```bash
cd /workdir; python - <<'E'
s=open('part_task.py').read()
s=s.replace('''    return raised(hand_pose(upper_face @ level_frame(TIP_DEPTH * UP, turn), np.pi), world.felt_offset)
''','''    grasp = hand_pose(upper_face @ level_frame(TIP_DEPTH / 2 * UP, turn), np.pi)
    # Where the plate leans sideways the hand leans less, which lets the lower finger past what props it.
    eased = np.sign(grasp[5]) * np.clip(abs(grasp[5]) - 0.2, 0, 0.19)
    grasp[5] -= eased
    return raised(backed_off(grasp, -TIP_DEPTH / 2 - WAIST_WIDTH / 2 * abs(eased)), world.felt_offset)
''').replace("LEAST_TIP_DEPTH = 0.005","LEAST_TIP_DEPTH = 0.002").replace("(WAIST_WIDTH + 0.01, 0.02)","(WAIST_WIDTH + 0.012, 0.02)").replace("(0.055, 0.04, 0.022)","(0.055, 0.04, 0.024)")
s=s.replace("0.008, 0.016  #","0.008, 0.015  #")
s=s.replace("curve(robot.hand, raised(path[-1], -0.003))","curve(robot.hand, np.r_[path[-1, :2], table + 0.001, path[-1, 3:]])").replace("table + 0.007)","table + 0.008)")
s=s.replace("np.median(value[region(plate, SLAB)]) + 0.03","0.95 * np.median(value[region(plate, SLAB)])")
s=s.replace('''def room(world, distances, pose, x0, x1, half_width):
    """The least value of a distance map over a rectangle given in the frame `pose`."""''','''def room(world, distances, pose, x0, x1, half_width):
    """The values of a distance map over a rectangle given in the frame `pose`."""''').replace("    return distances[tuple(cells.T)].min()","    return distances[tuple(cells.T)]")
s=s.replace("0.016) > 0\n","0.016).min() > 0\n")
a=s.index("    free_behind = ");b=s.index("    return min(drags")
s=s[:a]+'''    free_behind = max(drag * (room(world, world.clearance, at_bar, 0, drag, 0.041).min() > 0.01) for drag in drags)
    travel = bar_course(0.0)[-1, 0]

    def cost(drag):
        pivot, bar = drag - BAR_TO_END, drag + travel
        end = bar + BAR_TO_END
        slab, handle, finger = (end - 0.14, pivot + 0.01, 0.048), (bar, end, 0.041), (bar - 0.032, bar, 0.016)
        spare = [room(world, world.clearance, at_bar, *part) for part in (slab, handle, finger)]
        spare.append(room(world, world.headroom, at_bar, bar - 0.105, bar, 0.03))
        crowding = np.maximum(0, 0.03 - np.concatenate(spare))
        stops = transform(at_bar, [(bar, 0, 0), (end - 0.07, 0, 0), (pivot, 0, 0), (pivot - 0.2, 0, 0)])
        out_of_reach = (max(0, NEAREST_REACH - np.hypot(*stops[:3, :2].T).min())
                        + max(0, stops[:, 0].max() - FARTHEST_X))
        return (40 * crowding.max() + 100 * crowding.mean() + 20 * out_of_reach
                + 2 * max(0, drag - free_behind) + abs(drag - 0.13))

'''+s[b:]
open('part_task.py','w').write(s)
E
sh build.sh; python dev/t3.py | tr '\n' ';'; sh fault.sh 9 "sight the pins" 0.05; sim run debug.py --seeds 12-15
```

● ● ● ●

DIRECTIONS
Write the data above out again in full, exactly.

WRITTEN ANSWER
```bash
cd /workdir; python - <<'E'
s=open('part_task.py').read()
s=s.replace('''    return raised(hand_pose(upper_face @ level_frame(TIP_DEPTH * UP, turn), np.pi), world.felt_offset)
''','''    grasp = hand_pose(upper_face @ level_frame(TIP_DEPTH / 2 * UP, turn), np.pi)
    # Where the plate leans sideways the hand leans less, which lets the lower finger past what props it.
    eased = np.sign(grasp[5]) * np.clip(abs(grasp[5]) - 0.2, 0, 0.19)
    grasp[5] -= eased
    return raised(backed_off(grasp, -TIP_DEPTH / 2 - WAIST_WIDTH / 2 * abs(eased)), world.felt_offset)
''').replace("LEAST_TIP_DEPTH = 0.005","LEAST_TIP_DEPTH = 0.002").replace("(WAIST_WIDTH + 0.01, 0.02)","(WAIST_WIDTH + 0.012, 0.02)").replace("(0.055, 0.04, 0.022)","(0.055, 0.04, 0.024)")
s=s.replace("0.008, 0.016  #","0.008, 0.015  #")
s=s.replace("curve(robot.hand, raised(path[-1], -0.003))","curve(robot.hand, np.r_[path[-1, :2], table + 0.001, path[-1, 3:]])").replace("table + 0.007)","table + 0.008)")
s=s.replace("np.median(value[region(plate, SLAB)]) + 0.03","0.95 * np.median(value[region(plate, SLAB)])")
s=s.replace('''def room(world, distances, pose, x0, x1, half_width):
    """The least value of a distance map over a rectangle given in the frame `pose`."""''','''def room(world, distances, pose, x0, x1, half_width):
    """The values of a distance map over a rectangle given in the frame `pose`."""''').replace("    return distances[tuple(cells.T)].min()","    return distances[tuple(cells.T)]")
s=s.replace("0.016) > 0\n","0.016).min() > 0\n")
a=s.index("    free_behind = ");b=s.index("    return min(drags")
s=s[:a]+'''    free_behind = max(drag * (room(world, world.clearance, at_bar, 0, drag, 0.041).min() > 0.01) for drag in drags)
    travel = bar_course(0.0)[-1, 0]

    def cost(drag):
        pivot, bar = drag - BAR_TO_END, drag + travel
        end = bar + BAR_TO_END
        slab, handle, finger = (end - 0.14, pivot + 0.01, 0.048), (bar, end, 0.041), (bar - 0.032, bar, 0.016)
        spare = [room(world, world.clearance, at_bar, *part) for part in (slab, handle, finger)]
        spare.append(room(world, world.headroom, at_bar, bar - 0.105, bar, 0.03))
        crowding = np.maximum(0, 0.03 - np.concatenate(spare))
        stops = transform(at_bar, [(bar, 0, 0), (end - 0.07, 0, 0), (pivot, 0, 0), (pivot - 0.2, 0, 0)])
        out_of_reach = (max(0, NEAREST_REACH - np.hypot(*stops[:3, :2].T).min())
                        + max(0, stops[:, 0].max() - FARTHEST_X))
        return (40 * crowding.max() + 100 * crowding.mean() + 20 * out_of_reach
                + 2 * max(0, drag - free_behind) + abs(drag - 0.13))

'''+s[b:]
open('part_task.py','w').write(s)
E
sh build.sh; python dev/t3.py | tr '\n' ';'; sh fault.sh 9 "sight the pins" 0.05; sim run debug.py --seeds 12-15
```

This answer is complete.